The output of !heap -s displays which heaps are LFH enabled.
From looking at the !heap documentation in the Debugging Tools for Windows help file and the heap docs on MSDN and a great excerpt from Advanced Windows Debugging, here's what I've been able to put together:
HEAP_ENTRY: pointer to entry within the heap. As you found, there is an 8 byte header which contains the data for the HEAP_ENTRY structure. The size of the HEAP_ENTRY structure is 8 bytes which defines the "heap granularity" size. This is used for determining the...
SIZE: size of the entry in terms of the granularity (i.e. the allocation size / 8)
FLAGS: these are defined in winbase.h with explanations found the in MSDN link.

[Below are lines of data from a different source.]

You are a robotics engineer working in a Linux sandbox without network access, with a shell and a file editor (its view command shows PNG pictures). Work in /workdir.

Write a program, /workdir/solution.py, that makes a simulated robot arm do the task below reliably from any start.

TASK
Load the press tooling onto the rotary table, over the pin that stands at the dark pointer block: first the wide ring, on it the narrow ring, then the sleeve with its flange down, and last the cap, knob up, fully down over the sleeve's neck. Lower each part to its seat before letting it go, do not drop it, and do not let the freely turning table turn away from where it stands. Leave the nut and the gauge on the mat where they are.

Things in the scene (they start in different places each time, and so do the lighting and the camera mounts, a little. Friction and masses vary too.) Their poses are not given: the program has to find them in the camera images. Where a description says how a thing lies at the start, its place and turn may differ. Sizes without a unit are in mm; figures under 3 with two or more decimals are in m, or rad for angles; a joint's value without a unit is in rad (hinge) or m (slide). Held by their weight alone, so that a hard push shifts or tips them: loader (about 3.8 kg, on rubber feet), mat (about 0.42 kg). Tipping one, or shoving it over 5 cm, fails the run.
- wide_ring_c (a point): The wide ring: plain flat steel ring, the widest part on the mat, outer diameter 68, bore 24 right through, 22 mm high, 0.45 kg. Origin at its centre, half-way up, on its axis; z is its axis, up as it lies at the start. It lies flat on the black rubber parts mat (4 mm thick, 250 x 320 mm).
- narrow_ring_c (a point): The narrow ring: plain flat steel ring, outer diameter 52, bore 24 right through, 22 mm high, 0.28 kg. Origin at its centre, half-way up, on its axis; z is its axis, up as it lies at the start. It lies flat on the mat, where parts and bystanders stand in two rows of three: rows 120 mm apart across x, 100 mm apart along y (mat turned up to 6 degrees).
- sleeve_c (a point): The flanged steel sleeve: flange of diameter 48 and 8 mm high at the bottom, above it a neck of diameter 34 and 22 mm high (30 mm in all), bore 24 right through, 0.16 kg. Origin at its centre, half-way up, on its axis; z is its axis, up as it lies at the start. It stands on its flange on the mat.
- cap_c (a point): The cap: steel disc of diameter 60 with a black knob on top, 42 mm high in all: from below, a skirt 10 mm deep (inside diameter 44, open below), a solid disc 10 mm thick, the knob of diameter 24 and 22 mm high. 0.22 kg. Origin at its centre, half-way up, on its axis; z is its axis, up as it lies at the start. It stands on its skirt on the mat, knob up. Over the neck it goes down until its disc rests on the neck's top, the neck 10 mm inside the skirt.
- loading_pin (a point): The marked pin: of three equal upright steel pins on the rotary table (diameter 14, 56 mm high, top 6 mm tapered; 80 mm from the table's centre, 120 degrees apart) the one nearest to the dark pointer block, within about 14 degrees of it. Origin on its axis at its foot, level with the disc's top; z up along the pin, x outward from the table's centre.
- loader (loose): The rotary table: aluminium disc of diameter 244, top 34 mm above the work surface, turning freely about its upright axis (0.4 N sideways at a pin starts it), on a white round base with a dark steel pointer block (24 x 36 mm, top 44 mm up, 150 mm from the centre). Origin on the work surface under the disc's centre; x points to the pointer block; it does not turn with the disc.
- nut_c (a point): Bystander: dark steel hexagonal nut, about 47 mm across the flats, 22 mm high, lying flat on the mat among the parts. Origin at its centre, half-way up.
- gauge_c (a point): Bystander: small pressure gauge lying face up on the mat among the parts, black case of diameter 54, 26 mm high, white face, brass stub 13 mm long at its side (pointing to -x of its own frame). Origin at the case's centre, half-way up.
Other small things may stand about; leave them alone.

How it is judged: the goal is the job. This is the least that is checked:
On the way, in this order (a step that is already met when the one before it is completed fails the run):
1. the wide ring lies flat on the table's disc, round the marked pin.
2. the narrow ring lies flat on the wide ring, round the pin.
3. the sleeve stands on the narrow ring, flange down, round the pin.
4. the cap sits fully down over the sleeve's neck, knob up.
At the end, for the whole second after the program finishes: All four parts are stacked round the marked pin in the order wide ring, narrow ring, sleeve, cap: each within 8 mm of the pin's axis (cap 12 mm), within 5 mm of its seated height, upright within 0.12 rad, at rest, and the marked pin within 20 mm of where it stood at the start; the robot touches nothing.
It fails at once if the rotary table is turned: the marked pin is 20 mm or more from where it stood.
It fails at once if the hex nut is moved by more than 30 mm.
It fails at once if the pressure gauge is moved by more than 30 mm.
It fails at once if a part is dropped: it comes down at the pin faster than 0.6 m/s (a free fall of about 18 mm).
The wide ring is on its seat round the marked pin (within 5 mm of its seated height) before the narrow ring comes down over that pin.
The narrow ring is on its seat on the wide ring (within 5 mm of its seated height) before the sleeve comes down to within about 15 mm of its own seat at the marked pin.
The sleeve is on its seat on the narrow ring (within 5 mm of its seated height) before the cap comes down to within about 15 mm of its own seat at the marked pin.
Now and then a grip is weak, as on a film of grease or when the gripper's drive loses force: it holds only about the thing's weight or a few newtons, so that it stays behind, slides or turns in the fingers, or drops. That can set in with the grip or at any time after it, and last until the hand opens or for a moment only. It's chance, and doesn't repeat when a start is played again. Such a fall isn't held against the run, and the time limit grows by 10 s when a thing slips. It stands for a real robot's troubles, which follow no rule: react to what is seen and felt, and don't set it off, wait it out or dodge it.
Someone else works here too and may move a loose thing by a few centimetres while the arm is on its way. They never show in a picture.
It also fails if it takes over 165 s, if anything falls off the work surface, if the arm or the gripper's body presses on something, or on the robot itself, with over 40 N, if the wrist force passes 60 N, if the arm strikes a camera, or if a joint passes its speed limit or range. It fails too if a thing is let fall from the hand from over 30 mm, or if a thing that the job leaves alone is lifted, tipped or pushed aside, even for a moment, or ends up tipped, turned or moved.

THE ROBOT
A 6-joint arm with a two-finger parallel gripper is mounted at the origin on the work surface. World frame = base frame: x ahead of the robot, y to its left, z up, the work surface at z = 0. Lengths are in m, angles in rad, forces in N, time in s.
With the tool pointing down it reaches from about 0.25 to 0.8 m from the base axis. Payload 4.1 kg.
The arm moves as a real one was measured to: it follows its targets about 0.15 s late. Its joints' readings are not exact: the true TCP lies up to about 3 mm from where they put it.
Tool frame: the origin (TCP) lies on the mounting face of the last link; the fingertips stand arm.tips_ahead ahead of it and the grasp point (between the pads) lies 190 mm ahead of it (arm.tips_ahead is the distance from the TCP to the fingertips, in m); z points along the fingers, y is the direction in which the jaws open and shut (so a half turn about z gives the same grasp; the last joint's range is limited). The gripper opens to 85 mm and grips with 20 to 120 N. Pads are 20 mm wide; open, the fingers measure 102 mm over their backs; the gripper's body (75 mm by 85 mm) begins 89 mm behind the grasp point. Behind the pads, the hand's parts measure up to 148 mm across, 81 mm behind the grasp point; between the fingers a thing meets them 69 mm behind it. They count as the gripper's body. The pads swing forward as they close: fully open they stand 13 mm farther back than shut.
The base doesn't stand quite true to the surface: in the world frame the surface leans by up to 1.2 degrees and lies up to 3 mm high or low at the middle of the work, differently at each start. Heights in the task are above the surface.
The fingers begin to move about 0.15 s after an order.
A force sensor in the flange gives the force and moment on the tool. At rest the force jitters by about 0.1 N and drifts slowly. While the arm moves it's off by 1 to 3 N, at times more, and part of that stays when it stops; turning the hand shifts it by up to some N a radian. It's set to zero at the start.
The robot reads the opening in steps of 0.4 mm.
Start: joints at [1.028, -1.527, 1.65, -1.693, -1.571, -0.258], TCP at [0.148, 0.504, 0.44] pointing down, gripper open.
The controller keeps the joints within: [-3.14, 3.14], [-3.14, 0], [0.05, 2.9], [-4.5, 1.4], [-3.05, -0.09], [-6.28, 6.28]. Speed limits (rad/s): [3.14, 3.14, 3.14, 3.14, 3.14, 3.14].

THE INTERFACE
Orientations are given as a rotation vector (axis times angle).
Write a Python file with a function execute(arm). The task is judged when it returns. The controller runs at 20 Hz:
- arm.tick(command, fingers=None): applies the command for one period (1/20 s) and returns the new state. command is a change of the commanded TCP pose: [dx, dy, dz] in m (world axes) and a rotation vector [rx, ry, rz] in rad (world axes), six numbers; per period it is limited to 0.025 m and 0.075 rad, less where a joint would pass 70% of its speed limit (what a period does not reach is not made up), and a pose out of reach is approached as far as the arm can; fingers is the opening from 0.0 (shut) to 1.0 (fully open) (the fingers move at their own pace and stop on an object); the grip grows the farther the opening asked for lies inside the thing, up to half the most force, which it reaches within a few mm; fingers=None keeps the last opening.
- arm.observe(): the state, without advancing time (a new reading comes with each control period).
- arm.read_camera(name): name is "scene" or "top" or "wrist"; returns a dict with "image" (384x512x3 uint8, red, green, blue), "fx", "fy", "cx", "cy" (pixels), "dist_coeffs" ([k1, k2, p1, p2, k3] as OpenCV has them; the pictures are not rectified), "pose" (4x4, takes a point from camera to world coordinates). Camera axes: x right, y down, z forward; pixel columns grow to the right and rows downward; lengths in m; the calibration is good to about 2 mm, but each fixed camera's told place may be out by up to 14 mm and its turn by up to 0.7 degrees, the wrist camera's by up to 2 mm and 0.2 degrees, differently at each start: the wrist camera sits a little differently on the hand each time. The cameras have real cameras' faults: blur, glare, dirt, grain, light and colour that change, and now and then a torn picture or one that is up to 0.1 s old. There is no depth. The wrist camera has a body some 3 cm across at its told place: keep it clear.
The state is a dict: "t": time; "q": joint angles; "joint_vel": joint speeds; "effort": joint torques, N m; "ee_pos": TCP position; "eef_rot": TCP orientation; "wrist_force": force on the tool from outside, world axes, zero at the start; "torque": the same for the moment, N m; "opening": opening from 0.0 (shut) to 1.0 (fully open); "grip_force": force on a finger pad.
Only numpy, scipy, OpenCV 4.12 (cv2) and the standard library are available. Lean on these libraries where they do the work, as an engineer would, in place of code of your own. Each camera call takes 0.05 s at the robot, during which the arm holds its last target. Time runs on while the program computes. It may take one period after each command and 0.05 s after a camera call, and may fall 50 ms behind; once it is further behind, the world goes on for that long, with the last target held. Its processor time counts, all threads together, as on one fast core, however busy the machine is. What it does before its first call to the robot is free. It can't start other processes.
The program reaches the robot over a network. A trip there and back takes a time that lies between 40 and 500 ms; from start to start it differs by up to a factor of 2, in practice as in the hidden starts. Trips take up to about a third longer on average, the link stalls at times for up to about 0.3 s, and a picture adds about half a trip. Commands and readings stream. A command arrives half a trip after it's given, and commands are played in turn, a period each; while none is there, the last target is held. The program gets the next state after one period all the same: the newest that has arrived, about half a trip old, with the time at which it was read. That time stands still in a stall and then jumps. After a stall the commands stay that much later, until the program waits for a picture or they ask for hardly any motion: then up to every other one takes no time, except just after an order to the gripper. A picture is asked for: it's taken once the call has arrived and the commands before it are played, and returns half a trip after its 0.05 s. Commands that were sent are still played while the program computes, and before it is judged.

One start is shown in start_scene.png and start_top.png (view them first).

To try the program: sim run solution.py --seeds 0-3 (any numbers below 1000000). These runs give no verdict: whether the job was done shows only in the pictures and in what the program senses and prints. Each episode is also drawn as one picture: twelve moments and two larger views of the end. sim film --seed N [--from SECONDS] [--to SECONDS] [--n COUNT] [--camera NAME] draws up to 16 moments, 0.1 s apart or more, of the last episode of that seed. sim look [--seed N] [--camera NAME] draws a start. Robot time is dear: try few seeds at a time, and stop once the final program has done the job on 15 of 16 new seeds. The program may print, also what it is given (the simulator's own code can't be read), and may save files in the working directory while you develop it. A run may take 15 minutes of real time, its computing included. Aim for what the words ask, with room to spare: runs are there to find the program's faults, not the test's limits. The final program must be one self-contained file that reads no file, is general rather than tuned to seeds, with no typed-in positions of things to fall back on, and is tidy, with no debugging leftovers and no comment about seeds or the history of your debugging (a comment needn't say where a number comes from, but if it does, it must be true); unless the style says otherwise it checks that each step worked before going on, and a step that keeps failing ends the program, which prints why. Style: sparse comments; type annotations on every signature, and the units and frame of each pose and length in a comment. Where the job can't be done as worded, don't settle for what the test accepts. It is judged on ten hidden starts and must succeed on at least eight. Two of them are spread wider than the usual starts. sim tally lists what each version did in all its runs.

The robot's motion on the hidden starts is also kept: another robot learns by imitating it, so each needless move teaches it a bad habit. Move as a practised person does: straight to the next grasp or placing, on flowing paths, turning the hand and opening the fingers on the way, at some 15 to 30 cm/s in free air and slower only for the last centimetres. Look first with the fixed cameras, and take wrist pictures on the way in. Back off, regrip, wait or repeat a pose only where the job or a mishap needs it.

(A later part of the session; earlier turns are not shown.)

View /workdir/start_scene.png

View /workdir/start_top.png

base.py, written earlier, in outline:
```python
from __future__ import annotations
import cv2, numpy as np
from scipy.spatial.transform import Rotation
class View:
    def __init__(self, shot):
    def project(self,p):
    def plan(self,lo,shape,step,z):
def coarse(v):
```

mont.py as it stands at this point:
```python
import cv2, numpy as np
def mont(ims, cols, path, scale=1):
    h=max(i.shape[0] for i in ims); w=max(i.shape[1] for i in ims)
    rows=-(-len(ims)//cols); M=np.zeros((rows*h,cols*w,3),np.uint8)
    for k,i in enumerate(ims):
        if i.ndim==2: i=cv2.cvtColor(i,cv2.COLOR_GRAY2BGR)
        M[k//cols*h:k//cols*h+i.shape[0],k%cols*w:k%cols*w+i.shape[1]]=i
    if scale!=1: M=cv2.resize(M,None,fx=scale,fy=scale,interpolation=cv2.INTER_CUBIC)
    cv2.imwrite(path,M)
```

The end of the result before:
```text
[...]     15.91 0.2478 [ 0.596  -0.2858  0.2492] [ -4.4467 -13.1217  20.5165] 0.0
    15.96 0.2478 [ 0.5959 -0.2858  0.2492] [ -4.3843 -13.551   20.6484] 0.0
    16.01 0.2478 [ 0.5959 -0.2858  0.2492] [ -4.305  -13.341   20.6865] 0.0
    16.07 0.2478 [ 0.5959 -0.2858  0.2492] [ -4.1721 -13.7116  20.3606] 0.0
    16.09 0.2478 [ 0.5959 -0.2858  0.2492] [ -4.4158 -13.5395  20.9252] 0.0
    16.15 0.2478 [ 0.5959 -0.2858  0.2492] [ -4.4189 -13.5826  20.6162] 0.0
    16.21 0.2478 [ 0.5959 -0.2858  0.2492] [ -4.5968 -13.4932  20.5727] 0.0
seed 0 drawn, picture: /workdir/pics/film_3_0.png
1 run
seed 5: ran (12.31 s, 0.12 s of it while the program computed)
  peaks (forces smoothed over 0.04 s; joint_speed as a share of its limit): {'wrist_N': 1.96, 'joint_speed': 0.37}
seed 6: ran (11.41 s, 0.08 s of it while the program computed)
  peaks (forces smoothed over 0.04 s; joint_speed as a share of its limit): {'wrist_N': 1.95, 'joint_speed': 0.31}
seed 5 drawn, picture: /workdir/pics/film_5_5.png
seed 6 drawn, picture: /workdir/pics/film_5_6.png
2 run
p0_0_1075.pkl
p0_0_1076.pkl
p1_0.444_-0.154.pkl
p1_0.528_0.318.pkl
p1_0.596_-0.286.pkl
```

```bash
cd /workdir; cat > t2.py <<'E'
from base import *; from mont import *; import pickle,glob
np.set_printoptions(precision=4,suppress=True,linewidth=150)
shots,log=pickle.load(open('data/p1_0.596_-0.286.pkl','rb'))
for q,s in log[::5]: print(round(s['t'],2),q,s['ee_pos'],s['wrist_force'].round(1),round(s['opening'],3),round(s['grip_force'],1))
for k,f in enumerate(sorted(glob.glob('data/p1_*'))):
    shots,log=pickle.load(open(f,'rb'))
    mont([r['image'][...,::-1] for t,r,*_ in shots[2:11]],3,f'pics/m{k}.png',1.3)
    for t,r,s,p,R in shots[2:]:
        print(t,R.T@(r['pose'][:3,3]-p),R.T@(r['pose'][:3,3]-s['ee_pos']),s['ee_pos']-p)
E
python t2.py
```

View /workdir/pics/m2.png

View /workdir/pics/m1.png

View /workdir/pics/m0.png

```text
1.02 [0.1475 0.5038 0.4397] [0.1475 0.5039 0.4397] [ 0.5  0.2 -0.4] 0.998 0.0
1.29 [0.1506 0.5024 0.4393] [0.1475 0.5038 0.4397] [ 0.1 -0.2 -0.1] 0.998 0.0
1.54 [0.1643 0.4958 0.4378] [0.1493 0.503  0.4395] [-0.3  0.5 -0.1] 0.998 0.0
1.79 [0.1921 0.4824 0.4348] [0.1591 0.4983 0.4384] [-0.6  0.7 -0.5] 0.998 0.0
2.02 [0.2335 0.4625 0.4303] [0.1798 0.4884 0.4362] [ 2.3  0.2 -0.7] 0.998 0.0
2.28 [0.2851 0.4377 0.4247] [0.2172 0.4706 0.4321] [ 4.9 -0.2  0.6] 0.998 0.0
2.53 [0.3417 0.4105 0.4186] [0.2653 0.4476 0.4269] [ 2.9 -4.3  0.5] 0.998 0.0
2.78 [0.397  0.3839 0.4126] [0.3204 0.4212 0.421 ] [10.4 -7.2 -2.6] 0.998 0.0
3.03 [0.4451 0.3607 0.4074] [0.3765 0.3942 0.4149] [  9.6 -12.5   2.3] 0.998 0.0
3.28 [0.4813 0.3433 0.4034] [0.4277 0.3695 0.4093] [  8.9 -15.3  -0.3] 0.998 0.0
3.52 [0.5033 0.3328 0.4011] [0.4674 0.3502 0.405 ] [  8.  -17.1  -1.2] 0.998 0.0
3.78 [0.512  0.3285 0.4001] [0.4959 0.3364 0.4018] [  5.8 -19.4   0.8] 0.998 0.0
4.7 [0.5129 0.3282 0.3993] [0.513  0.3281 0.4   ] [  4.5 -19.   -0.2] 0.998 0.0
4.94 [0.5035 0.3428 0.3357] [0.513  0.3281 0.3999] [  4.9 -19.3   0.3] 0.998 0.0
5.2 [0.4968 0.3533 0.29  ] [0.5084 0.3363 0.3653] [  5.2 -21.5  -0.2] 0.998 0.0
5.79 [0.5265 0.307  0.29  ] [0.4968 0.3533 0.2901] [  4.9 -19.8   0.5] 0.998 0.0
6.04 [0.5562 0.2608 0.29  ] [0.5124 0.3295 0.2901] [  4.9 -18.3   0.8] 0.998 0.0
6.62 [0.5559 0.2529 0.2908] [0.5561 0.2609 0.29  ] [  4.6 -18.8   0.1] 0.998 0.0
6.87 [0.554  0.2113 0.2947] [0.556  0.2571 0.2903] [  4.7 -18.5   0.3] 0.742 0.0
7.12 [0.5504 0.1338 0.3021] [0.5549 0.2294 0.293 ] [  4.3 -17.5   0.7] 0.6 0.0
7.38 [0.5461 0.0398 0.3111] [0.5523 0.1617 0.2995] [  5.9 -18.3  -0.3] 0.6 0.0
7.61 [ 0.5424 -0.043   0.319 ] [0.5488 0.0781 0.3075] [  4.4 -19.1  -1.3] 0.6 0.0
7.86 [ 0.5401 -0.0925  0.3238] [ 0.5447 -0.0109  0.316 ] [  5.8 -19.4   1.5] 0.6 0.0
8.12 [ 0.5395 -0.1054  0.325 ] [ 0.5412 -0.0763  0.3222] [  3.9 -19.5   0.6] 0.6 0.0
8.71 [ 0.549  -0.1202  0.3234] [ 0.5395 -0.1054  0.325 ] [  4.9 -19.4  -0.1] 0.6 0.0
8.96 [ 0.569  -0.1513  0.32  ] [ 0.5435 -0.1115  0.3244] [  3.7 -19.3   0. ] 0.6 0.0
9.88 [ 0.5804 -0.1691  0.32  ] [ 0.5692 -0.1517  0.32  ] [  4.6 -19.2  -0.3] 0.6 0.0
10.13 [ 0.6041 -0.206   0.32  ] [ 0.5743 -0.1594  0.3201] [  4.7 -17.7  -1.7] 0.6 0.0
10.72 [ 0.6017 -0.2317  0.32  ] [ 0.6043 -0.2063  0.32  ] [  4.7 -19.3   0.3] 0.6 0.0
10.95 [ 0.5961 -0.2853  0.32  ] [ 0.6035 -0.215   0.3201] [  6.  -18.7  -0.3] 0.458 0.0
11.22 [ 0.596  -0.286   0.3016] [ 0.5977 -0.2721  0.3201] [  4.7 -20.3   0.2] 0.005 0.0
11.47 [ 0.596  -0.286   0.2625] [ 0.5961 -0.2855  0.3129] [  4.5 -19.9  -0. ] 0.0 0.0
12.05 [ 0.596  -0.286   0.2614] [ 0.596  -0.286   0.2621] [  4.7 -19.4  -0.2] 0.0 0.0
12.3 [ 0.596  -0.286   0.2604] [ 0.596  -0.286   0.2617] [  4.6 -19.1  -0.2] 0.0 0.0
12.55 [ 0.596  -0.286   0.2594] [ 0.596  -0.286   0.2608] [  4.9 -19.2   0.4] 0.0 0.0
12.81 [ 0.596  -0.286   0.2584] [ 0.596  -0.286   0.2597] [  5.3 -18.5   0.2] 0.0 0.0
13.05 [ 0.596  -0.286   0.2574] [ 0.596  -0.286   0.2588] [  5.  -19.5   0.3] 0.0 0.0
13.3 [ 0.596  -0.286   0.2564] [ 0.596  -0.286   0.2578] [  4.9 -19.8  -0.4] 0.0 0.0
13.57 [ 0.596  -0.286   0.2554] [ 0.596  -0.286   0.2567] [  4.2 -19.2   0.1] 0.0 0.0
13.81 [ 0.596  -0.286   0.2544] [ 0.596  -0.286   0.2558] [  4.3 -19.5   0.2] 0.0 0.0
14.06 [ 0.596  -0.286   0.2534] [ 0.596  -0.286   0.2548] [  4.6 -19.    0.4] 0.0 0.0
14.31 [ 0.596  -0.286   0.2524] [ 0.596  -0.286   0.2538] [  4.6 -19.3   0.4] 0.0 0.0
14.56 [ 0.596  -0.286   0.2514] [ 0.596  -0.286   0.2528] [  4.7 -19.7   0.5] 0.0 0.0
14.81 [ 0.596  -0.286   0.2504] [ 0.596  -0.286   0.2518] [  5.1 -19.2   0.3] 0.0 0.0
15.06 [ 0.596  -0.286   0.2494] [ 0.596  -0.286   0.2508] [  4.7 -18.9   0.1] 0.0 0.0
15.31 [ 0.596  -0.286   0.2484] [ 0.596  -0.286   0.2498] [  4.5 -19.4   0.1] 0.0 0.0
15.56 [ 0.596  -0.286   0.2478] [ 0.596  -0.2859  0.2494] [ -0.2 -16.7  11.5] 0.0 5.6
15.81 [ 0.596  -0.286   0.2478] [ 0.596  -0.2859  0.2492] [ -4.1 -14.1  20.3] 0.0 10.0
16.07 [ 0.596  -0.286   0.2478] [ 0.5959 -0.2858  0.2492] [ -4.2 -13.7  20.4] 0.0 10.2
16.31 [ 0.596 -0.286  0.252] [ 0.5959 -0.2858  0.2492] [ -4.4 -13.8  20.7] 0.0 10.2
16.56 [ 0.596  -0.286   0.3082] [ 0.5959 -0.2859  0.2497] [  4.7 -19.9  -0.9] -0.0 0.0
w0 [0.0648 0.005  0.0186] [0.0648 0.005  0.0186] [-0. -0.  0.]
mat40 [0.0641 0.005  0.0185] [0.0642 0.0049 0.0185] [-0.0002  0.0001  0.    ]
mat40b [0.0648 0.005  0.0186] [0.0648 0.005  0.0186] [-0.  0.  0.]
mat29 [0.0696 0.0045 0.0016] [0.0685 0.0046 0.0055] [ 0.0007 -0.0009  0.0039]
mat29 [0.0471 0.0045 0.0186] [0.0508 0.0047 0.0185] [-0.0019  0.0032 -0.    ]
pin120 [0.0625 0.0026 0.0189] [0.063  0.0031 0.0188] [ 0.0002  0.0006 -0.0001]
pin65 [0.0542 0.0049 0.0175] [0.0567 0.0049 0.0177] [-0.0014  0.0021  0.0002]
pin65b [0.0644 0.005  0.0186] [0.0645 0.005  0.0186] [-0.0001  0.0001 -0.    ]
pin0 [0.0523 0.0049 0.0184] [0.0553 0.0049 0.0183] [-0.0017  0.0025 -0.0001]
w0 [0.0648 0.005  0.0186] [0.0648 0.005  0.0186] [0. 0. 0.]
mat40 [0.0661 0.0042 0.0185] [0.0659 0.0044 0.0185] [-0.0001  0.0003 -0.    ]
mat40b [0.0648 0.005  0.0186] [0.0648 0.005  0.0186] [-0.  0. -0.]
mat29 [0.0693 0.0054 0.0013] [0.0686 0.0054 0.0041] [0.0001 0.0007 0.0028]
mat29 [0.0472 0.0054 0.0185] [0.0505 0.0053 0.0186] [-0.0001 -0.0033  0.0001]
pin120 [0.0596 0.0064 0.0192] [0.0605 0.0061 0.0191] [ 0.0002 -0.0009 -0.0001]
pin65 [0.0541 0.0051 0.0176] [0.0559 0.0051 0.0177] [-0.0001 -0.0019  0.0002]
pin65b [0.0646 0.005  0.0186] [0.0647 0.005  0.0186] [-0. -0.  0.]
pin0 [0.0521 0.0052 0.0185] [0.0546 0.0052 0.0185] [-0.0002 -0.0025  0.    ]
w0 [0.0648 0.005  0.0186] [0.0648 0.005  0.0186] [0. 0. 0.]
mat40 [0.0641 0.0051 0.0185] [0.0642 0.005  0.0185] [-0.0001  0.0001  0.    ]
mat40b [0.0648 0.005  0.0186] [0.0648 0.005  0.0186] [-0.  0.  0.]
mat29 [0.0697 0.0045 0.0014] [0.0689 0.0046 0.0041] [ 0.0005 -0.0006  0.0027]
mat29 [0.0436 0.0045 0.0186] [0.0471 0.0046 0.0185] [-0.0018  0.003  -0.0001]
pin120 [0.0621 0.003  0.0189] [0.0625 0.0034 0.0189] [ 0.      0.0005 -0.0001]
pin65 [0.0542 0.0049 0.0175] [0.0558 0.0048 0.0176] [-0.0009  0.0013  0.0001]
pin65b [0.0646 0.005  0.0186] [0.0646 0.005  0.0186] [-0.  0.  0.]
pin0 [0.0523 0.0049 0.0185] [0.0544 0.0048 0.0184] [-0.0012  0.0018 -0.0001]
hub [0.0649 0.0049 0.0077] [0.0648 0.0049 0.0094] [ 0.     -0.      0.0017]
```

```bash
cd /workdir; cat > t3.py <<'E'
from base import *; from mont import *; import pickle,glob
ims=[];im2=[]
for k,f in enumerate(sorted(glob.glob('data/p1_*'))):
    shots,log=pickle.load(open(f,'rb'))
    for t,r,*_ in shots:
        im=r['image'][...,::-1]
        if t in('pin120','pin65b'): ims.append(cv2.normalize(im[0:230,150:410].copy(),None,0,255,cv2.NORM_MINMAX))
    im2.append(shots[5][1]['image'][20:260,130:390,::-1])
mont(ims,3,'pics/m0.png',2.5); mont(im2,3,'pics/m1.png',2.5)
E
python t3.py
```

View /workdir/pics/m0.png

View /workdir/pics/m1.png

USERPTR: the actual pointer to the allocated (or freed) object
Well, the main difference between HEAP_ENTRY and UserPtr is the due to the fact that heaps have to be indexed, allocated, filled with metadata (like the allocated length made available to user)... otherwise, how could you free(p) something without providing how many bytes were allocated? Same thing with the two size fields: one thing is how big the structure indexing the heap is, one thing is how big is the memory region made available to the user.
The FLAGS, in turn, basically specify which properties of the allocated memory block, if it is committed or just reserved, and, I guess, used by the kernel to rearrange or share memory regions if needed (but as nithins specifies they are documented in MSDN).
The PREV ptr is used to keep track of all the allocated regions and the first pointer is stored in the PEB structure so both user-space and kernel-space code is aware of the allocated heap pools.